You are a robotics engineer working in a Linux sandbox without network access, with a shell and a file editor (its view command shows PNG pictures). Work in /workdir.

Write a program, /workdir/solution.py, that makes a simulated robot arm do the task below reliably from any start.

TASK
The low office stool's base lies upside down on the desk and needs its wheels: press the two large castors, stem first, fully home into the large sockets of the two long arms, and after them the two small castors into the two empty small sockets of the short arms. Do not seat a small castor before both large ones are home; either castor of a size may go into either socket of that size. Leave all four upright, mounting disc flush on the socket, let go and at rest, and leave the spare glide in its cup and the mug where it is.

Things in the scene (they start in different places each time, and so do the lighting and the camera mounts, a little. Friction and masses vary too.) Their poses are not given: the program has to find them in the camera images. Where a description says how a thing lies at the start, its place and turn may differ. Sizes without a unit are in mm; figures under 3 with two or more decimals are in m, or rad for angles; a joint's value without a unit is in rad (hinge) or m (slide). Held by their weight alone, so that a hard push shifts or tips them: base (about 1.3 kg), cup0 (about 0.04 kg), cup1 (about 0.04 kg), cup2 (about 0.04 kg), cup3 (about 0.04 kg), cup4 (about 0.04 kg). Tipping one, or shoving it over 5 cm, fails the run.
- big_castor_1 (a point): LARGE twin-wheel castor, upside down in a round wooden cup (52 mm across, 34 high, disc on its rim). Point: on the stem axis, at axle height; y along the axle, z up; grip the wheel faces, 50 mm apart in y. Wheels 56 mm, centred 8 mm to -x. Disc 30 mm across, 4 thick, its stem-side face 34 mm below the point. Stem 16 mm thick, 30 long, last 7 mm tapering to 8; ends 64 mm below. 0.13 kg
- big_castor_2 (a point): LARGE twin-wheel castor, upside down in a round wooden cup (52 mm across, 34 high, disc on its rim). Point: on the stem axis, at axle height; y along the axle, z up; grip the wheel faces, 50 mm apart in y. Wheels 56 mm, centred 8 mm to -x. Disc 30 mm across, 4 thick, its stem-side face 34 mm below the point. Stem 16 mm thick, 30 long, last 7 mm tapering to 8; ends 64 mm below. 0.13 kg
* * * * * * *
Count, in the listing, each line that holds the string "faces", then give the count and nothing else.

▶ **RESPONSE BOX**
2